さらに、スチーミング処理によって木材の表面温度が160℃になると、処理時間が1時間以上になると、暗褐色になった(◎印で示す)。
かくして得られた△印以上の木材(○◎印)は、視覚的にみて用材となり得ることを意味する。
【0018】
ここでの着色は、杉材に含まれるフェノール成分によるものと考えられる。一般にフェノールはベンゼン核に水酸基OHを持つ物質であるため、この水酸基がベンゼンに比べて染色・濃色効果が発揮する。したがって、杉材がアルカリ水溶液に浸漬されると、アルカリ水溶液中で解離したフェノラート基が発色し、染色・濃色効果が生じたものと考えられる。
【表1】
なお、上記実施形態では、杉材について説明したが、カラ松でも良い。
また、アルカリ水溶液として炭酸ナトリウムを用いたが、炭酸カリウムでも良い。
また、上記実施形態では、減圧・加圧法によるアルカリ水溶液の浸漬後に杉材を乾燥し、その後にスチーム処理を行ったが、本発明はこれに限らず、乾燥工程を経ずにスチーム処理を行っても良い。
【0019】
【発明の効果】
以上のように、アルカリ水溶液を注入した木材に高温・高圧のスチーム処理を行うことにより、熱劣化による着色効果と注入液の拡散による現象とで、色斑がなくなり、均一な着色材を得ることができる。
Claims (6)
- フェノールを含む木材に減圧・加圧法によってアルカリ水溶液を含浸後、スチーム処理を行うことを特徴とするフェノールを含む木材の着色方法。

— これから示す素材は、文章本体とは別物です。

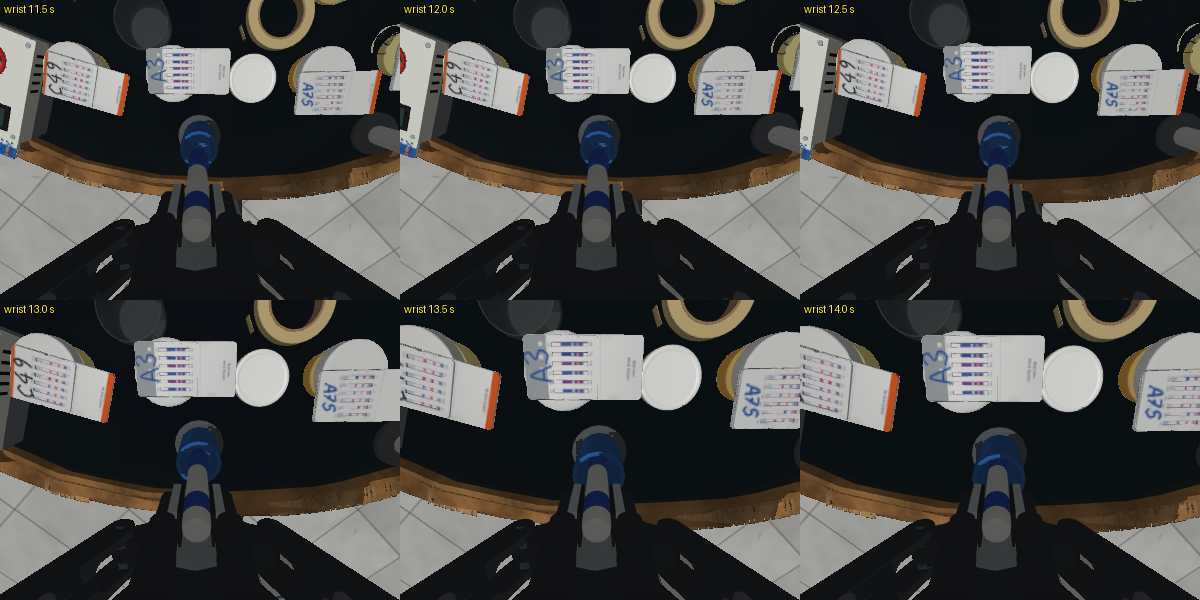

- フェノールを含む木材に減圧・加圧法によってアルカリ水溶液を含浸後、乾燥し、スチーム処理を行うことを特徴とするフェノールを含む木材の着色方法。
- 請求項1または2記載のフェノールを含む木材の着色方法において、
前記アルカリ水溶液は、炭酸ナトリウムまたは炭酸カリウムの水溶液である
ことを特徴とするフェノールを含む木材の着色方法。 - 請求項1または2記載のフェノールを含む木材の着色方法において、
前記アルカリ水溶液は、pH10以上である
ことを特徴とするフェノールを含む木材の着色方法。 - 請求項1または2記載のフェノールを含む木材の着色方法において、
前記スチーム処理時の木材の表面温度は、120℃〜160℃である
ことを特徴とするフェノールを含む木材の着色方法。 - 請求項1または2記載のフェノールを含む木材の着色方法において、
前記スチーム処理の時間は、0.5時間〜3時間である
ことを特徴とするフェノールを含む木材の着色方法。